Il est temps de soulager rapidement la charge de travail des praticiens

Edito paru dans la revue de l'Ordre des vétérinaires n°82 - août 2022

Publié le


Les données démographiques 2022 confirment, s’il le fallait, la vive tension sur les ressources humaines vétérinaires. Challengés par le modèle prospectif établi en 2019, les chiffres arrêtés au 31 décembre 2021, indexés sur une hypothèse de croissance du marché de la santé animale de 8%, établissent un déficit de primo-inscrits au tableau d’un ordre de grandeur d’au moins 500 praticiens. Le déficit est essentiellement lié à l’exercice de la médecine et de la chirurgie des animaux de compagnie.

La pénurie de praticiens s’installe visiblement dans la durée malgré une hausse significative du nombre de vétérinaires inscrits au tableau. Ce constat est largement partagé parmi les Etats membres de l’Union européenne. Le besoin est tel que les capacités de formation nationales et européennes sont dépassées.  Au surplus, les pays « formateurs », l’Espagne et la Belgique, sont pour autant à la peine pour satisfaire la demande d’accès aux soins vétérinaires de manière homogène, sur tous les territoires, pour toutes les espèces.

A l’évidence la réponse arithmétique, bien que nécessaire, n’est pas suffisante. L’attractivité des territoires est une donnée tout aussi importante de la problématique des déserts vétérinaires.

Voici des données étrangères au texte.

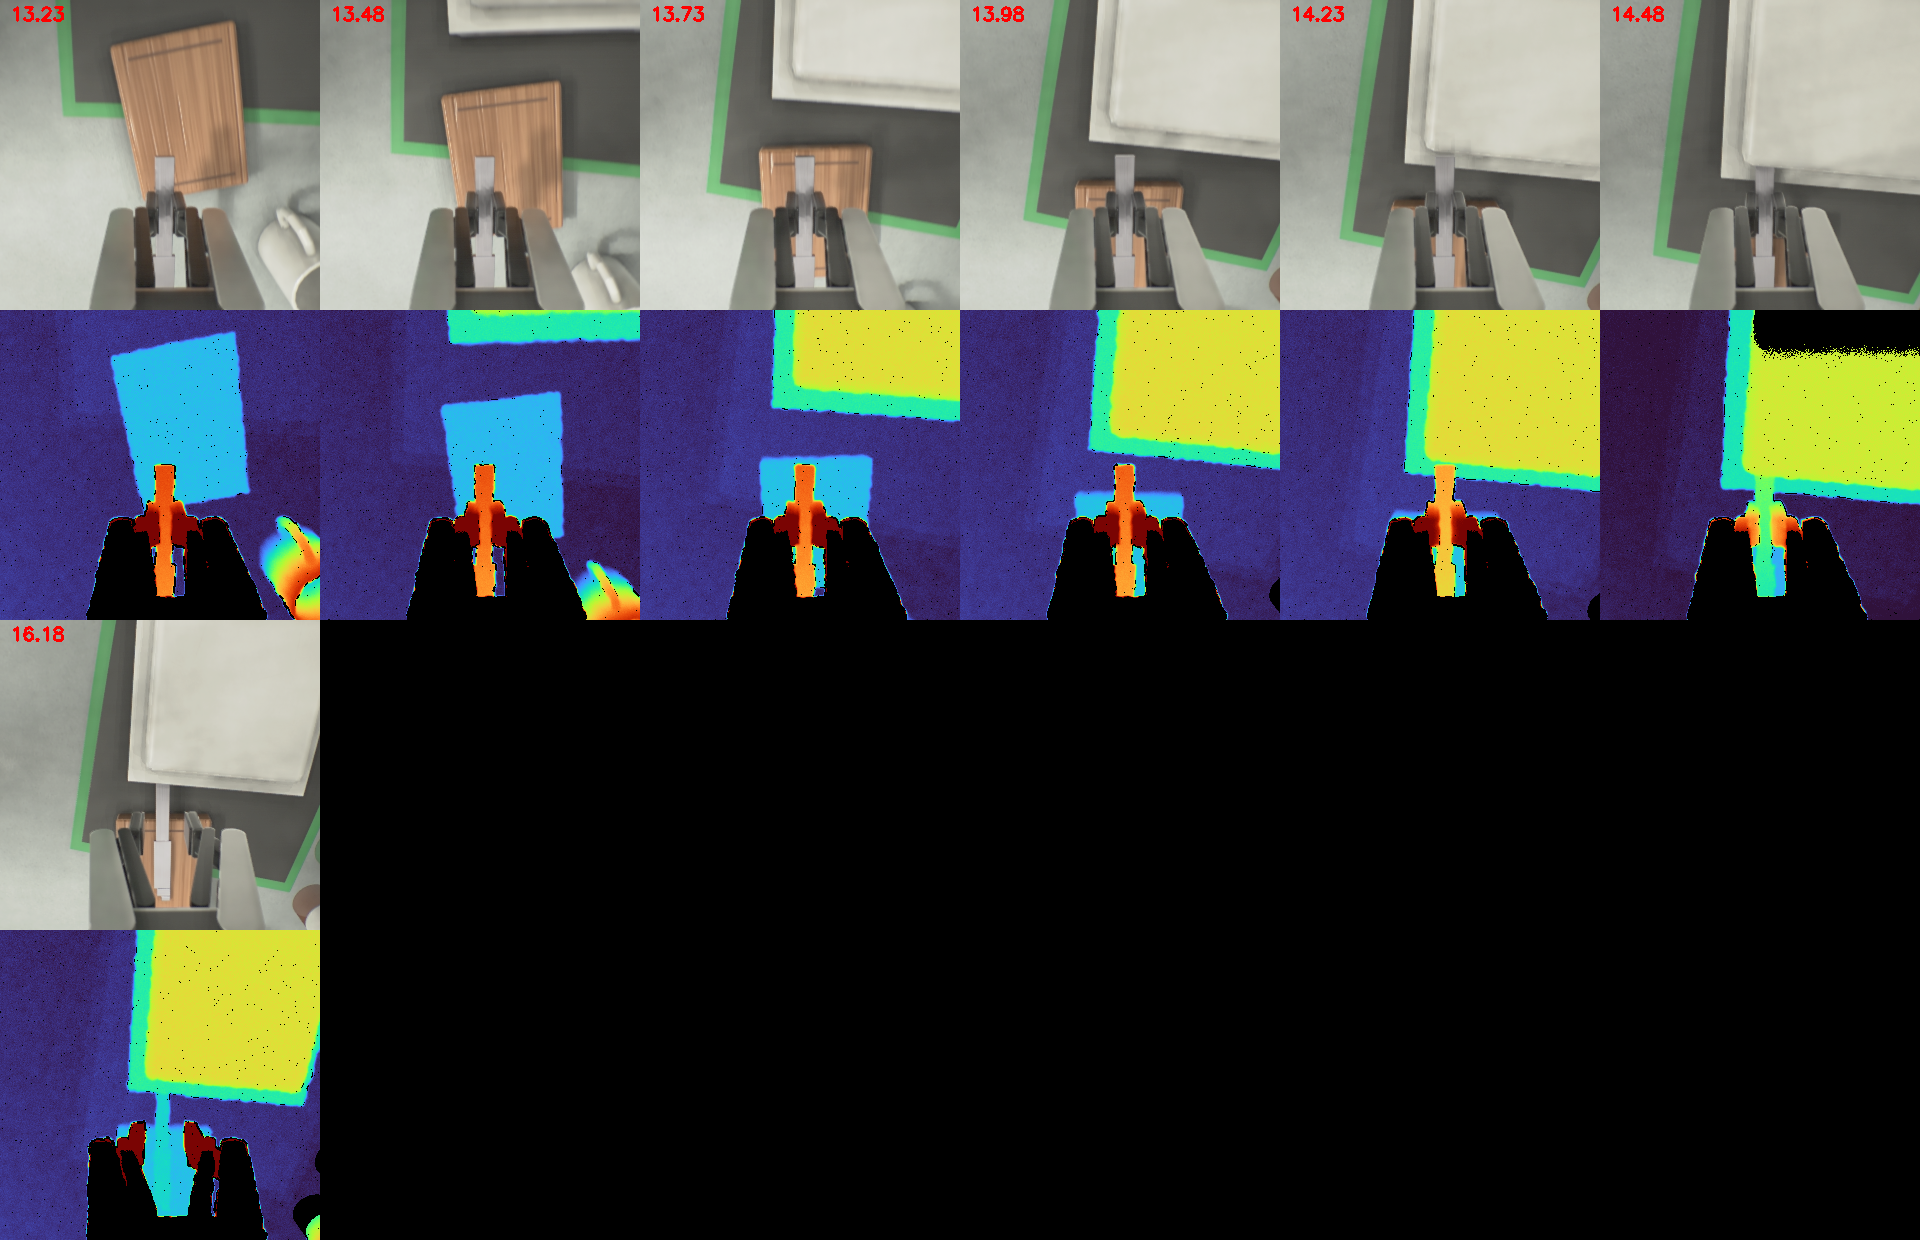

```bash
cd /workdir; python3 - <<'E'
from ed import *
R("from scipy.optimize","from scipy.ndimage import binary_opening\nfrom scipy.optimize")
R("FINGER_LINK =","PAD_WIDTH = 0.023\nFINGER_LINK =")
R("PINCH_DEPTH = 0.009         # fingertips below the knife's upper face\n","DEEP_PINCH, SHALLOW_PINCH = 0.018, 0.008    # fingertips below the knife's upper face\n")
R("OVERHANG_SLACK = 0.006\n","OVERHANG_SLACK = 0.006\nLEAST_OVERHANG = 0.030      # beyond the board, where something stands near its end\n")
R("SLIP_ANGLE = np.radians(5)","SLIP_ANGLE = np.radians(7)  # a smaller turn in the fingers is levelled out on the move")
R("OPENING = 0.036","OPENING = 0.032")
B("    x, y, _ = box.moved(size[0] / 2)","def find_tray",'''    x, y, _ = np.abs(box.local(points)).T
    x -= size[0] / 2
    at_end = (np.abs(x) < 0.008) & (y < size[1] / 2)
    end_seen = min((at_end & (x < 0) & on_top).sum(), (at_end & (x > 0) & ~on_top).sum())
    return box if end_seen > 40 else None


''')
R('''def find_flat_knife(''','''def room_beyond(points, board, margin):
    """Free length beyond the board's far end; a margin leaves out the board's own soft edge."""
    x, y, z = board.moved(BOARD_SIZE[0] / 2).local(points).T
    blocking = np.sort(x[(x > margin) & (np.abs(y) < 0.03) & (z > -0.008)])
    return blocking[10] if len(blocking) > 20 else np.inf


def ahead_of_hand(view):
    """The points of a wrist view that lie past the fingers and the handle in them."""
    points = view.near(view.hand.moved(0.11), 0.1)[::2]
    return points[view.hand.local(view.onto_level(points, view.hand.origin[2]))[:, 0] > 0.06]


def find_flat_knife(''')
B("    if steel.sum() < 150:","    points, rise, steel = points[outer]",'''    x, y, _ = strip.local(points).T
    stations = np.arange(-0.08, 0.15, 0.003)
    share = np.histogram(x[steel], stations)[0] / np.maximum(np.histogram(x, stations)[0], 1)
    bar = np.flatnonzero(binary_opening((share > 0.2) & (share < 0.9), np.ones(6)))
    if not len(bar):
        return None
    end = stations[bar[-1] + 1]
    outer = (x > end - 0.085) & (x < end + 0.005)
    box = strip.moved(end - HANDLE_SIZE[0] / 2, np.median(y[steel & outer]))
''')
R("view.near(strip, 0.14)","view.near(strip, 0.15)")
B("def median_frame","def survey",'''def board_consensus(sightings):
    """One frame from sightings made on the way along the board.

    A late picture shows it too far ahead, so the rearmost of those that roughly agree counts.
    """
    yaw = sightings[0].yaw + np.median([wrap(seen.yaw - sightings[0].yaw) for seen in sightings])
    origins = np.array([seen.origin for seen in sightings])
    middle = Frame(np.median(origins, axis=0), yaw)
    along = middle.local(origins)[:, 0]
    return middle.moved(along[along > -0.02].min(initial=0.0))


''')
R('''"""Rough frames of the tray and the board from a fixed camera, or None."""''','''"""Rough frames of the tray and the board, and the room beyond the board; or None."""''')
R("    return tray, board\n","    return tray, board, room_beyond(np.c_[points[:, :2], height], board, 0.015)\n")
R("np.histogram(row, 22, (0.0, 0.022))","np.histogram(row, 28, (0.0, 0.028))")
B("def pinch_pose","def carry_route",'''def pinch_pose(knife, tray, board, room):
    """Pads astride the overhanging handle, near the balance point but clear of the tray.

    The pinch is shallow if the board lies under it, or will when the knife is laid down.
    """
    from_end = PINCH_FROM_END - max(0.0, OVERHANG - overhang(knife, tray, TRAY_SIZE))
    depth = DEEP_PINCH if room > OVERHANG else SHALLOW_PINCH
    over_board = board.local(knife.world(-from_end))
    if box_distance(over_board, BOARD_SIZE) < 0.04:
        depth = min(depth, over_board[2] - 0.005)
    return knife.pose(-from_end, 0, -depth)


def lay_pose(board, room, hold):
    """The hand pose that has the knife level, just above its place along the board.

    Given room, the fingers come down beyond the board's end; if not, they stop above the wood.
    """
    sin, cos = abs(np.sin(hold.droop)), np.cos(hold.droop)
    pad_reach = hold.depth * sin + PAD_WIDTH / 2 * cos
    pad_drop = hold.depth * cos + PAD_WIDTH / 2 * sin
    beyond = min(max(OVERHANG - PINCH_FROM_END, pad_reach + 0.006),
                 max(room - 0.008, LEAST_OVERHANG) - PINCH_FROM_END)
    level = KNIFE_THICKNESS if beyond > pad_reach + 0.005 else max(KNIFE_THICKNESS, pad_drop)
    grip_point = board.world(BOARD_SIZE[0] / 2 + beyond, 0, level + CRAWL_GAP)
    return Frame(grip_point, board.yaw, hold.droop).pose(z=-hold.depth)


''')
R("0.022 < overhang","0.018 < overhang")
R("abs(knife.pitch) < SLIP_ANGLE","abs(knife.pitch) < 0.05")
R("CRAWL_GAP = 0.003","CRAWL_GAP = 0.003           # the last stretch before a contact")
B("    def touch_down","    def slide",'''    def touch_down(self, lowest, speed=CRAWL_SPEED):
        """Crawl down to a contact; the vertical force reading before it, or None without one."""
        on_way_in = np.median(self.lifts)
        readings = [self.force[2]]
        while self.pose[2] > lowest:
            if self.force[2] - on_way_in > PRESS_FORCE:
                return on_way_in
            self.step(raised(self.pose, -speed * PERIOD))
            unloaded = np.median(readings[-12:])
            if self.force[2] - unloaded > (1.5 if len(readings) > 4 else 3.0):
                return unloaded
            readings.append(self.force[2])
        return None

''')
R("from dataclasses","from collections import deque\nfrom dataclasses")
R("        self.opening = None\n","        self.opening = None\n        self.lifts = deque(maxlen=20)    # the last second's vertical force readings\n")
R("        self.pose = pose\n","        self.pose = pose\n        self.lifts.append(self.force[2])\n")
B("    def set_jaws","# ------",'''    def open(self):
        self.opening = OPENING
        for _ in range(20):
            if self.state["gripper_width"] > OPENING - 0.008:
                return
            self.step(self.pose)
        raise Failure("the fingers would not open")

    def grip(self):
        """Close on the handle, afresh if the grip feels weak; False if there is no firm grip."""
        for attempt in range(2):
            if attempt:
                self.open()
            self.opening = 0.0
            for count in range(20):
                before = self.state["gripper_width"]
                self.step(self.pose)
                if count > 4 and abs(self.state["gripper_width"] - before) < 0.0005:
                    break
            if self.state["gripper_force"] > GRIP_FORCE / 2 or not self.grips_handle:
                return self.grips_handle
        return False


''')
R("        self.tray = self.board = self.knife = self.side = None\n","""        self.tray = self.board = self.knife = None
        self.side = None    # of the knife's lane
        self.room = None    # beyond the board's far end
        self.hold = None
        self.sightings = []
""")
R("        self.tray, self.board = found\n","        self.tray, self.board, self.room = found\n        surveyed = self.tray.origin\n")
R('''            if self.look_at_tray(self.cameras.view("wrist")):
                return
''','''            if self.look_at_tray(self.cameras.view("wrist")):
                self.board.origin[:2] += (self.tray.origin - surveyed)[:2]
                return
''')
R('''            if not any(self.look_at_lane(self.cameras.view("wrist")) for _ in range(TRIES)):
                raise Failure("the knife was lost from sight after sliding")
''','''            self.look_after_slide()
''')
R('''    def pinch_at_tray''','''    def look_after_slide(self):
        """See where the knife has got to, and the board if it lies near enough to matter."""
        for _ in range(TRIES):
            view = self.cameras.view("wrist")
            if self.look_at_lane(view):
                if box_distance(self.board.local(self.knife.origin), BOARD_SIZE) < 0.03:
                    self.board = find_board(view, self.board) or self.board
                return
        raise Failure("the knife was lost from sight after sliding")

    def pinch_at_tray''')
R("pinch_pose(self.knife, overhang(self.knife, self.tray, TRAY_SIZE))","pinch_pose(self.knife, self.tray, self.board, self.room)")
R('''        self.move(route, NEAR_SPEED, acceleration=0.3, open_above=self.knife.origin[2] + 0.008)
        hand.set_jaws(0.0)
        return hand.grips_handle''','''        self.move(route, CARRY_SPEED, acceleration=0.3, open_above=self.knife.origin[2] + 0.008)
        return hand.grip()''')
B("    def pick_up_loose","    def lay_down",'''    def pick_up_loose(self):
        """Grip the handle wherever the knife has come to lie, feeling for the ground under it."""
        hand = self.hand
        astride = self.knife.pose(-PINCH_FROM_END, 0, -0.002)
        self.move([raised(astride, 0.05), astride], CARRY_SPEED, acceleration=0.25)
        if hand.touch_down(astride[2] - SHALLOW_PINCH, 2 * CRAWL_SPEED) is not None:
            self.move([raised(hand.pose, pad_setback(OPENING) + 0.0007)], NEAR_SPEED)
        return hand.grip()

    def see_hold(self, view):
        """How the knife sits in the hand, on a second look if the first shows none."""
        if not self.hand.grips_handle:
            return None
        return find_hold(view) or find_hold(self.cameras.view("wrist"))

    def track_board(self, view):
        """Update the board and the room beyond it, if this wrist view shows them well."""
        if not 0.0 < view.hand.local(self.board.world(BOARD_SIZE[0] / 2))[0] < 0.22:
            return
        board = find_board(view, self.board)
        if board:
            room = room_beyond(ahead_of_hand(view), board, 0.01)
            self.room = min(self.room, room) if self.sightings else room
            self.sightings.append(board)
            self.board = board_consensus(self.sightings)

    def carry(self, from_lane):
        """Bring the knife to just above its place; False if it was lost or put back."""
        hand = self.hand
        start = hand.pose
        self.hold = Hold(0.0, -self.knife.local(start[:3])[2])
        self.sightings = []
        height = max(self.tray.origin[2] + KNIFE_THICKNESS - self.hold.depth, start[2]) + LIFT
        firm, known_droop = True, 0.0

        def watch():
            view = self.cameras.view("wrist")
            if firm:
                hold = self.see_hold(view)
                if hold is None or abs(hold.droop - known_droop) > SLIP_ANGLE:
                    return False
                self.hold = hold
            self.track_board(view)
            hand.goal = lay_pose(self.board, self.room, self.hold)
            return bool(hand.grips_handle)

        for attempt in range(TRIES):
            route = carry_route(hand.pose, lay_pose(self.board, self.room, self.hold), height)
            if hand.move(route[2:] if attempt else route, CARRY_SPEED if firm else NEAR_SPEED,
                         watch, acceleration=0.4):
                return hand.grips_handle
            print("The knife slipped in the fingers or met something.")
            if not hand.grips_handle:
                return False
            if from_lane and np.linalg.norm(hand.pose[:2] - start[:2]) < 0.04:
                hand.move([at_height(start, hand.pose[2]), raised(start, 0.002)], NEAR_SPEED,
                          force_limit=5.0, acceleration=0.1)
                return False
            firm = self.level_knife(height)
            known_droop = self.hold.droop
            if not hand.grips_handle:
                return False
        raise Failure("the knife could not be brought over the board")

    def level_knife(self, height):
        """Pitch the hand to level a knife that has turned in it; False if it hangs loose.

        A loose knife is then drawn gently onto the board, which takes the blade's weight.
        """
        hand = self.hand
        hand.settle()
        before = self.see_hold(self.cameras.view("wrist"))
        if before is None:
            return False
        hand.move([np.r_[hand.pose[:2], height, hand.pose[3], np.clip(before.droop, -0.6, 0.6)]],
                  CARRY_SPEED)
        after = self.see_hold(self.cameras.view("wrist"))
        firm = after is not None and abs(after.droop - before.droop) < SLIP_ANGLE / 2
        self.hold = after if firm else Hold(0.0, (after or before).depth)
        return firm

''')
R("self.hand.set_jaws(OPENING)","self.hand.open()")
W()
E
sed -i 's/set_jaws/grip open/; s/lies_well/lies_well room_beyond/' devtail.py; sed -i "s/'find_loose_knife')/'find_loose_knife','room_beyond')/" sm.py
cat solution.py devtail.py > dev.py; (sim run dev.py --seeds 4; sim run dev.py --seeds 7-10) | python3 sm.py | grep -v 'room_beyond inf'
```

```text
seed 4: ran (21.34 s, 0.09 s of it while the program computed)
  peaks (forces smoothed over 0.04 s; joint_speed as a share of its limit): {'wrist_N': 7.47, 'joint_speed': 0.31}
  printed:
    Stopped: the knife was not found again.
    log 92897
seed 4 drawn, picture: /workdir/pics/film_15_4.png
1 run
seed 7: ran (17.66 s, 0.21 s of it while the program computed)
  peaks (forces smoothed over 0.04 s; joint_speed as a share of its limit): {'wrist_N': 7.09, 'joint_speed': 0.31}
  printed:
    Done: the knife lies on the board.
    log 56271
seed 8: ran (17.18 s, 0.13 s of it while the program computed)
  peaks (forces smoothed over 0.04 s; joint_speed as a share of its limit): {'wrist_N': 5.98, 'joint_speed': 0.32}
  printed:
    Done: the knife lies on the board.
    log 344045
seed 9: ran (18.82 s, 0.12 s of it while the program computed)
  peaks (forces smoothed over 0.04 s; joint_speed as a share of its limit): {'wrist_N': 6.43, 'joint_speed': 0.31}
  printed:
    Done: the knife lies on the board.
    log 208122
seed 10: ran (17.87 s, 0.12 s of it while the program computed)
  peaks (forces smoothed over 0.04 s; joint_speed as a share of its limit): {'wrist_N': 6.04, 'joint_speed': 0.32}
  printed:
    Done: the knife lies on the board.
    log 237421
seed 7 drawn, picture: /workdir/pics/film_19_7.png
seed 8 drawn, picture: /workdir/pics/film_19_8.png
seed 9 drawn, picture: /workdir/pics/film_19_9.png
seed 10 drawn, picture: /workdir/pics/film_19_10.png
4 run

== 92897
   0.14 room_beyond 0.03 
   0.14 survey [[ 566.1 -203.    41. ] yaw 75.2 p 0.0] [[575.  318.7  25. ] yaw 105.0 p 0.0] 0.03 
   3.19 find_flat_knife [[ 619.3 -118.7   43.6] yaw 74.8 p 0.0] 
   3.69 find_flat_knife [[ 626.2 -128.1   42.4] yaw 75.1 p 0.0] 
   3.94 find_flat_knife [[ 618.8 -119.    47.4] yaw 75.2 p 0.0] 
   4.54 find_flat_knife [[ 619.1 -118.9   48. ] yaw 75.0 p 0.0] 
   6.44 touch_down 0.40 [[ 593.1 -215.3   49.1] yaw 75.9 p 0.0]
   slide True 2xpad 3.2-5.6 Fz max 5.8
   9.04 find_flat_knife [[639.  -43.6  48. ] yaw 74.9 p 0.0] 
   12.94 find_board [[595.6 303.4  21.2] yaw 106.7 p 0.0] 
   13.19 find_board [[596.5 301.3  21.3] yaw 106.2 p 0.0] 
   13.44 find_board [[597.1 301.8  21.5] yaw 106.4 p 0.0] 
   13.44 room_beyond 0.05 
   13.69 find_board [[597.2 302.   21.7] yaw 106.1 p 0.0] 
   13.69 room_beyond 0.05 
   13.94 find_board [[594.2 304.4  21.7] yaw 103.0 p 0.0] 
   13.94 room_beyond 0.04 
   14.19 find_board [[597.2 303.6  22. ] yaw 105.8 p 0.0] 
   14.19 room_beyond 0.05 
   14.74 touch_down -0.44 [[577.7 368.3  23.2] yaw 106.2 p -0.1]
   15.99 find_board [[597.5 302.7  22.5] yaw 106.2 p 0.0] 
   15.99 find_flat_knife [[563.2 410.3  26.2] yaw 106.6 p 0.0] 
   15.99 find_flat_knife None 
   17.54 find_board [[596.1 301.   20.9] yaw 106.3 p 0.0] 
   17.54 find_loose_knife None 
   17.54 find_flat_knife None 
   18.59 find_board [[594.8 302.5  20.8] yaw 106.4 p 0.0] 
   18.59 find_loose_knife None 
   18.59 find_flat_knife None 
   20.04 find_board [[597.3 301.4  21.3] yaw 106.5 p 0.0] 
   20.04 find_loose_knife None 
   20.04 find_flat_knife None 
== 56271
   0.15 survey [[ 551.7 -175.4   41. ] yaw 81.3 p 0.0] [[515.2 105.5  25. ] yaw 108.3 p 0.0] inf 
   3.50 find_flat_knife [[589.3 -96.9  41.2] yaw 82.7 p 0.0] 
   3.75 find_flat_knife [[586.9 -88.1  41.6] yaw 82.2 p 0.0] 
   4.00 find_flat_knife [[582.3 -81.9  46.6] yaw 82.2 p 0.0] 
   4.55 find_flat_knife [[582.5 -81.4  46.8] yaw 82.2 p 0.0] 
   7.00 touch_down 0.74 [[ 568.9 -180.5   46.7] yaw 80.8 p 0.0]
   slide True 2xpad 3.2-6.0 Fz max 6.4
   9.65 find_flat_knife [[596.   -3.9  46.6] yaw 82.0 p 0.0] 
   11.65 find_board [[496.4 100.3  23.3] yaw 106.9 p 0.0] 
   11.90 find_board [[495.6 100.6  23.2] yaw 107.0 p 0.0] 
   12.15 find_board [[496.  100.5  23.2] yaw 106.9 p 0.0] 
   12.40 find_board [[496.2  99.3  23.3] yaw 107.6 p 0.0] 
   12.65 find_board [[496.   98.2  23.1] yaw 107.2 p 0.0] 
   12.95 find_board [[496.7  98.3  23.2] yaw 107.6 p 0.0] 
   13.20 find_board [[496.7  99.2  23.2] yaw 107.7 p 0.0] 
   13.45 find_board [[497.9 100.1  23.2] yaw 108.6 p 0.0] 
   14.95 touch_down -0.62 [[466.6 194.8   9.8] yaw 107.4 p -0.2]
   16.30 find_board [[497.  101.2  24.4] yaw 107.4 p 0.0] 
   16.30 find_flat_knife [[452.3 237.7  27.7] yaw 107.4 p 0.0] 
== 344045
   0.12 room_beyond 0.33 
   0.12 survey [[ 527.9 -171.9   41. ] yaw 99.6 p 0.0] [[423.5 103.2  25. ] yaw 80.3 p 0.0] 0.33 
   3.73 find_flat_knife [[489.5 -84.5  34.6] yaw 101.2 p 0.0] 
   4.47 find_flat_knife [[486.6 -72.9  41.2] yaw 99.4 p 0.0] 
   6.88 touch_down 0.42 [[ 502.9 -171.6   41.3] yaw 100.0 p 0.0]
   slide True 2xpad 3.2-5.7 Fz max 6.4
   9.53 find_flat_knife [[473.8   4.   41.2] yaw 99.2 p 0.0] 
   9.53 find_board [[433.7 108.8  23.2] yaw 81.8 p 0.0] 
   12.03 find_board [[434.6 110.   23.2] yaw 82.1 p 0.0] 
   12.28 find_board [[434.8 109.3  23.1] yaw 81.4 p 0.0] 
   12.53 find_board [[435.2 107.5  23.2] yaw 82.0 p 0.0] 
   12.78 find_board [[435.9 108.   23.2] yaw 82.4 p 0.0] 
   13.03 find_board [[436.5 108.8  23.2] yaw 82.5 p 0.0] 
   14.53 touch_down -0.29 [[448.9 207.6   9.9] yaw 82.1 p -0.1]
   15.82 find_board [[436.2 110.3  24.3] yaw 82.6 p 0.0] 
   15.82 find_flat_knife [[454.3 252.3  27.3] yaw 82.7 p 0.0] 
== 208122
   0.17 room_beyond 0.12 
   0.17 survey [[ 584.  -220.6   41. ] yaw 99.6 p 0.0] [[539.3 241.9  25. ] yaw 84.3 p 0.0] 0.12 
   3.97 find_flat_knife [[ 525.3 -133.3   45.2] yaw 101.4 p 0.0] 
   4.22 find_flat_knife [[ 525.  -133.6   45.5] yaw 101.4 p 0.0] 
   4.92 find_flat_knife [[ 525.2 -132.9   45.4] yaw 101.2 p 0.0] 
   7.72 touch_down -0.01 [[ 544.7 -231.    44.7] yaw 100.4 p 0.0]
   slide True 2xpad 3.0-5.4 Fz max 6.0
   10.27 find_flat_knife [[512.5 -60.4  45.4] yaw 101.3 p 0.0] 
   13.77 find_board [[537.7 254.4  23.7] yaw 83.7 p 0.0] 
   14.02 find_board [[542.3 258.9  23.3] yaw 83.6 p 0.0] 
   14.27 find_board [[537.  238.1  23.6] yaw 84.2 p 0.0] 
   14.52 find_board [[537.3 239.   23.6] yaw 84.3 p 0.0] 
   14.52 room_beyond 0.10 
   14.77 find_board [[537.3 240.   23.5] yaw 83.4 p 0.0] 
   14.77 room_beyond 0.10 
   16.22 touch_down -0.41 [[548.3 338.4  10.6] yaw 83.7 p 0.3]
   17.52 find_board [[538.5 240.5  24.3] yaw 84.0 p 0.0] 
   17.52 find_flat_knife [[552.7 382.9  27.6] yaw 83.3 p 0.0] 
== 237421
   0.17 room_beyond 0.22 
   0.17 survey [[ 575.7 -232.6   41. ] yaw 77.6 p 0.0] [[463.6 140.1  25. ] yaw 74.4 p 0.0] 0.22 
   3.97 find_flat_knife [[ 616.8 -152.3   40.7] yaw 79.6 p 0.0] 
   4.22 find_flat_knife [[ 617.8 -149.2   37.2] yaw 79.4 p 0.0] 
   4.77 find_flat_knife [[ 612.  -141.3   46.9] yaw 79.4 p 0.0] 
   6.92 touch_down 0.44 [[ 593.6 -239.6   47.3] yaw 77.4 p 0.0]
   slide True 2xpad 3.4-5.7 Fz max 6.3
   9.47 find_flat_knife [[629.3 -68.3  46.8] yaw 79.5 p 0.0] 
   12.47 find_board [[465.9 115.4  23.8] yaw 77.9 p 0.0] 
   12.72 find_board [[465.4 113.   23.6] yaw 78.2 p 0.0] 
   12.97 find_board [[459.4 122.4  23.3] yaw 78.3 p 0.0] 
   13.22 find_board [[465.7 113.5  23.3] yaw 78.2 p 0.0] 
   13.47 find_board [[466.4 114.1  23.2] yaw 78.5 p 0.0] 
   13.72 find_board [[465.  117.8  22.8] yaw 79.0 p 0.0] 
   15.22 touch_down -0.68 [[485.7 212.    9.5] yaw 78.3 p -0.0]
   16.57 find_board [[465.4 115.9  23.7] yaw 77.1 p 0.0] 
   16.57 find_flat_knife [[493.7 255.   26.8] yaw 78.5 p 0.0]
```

Cet enjeu, que les vétérinaires partagent avec les professions médicales, renvoie aux politiques publiques d’aménagement du territoire et à la nécessaire implication des collectivités territoriales, Régions, Départements, Communes et Communautés de communes.

En matière de santé animale, il s’agit de garantir l’accès aux soins pour tous les animaux, donc leur bien-être, en toutes circonstances, sur tout le territoire national. Il s’agit aussi de préserver l’excellence sanitaire du cheptel de la Ferme France, la sécurité sanitaire des aliments gage de la confiance des consommateurs et la qualité de la certification préalable aux échanges commerciaux sains, loyaux et marchands alors qu’une diversité de risques sanitaires parfois zoonotiques, voire de crises sanitaires sévères, s’invitent chaque année à l’agenda.

Je prends acte de la prise de conscience de la situation par le Ministère en charge de l’agriculture et des décisions initiées, dont la pleine puissance demande quelques années de latence pour être efficace et lisible. Cela étant, il est sans doute temps d’agir sur l’ensemble des leviers complémentaires de nature à soulager plus rapidement la charge de travail des praticiens. Autoriser les auxiliaires spécialisés vétérinaires sous conditions à réaliser certains actes vétérinaires est une réponse attendue. Autoriser la télémédecine est une autre réponse attendue. Préserver et valoriser le réseau de proximité de vétérinaires généralistes en exercice « mixte », capable de prendre en charge la diversité des espèces présentes sur un territoire donné est une réponse non seulement adaptée mais plus qu’essentielle. Ces compétences vétérinaires de proximité sont un bien précieux qui nécessite de la part des éleveurs, de l’Etat, et des collectivités locales, d’être préservé et accompagné en tant que maillon essentiel de la vie et de l’économie des élevages implantés dans chaque territoire.

La confiance se construit progressivement et sur la durée. La première étape est de savoir se dire mutuellement l’importance que chacun accorde à l’autre. La deuxième étape est sans doute de savoir poser la problématique dans toutes ses dimensions pour collectivement apporter des solutions humainement et économiquement pertinentes sur le court, moyen et long terme.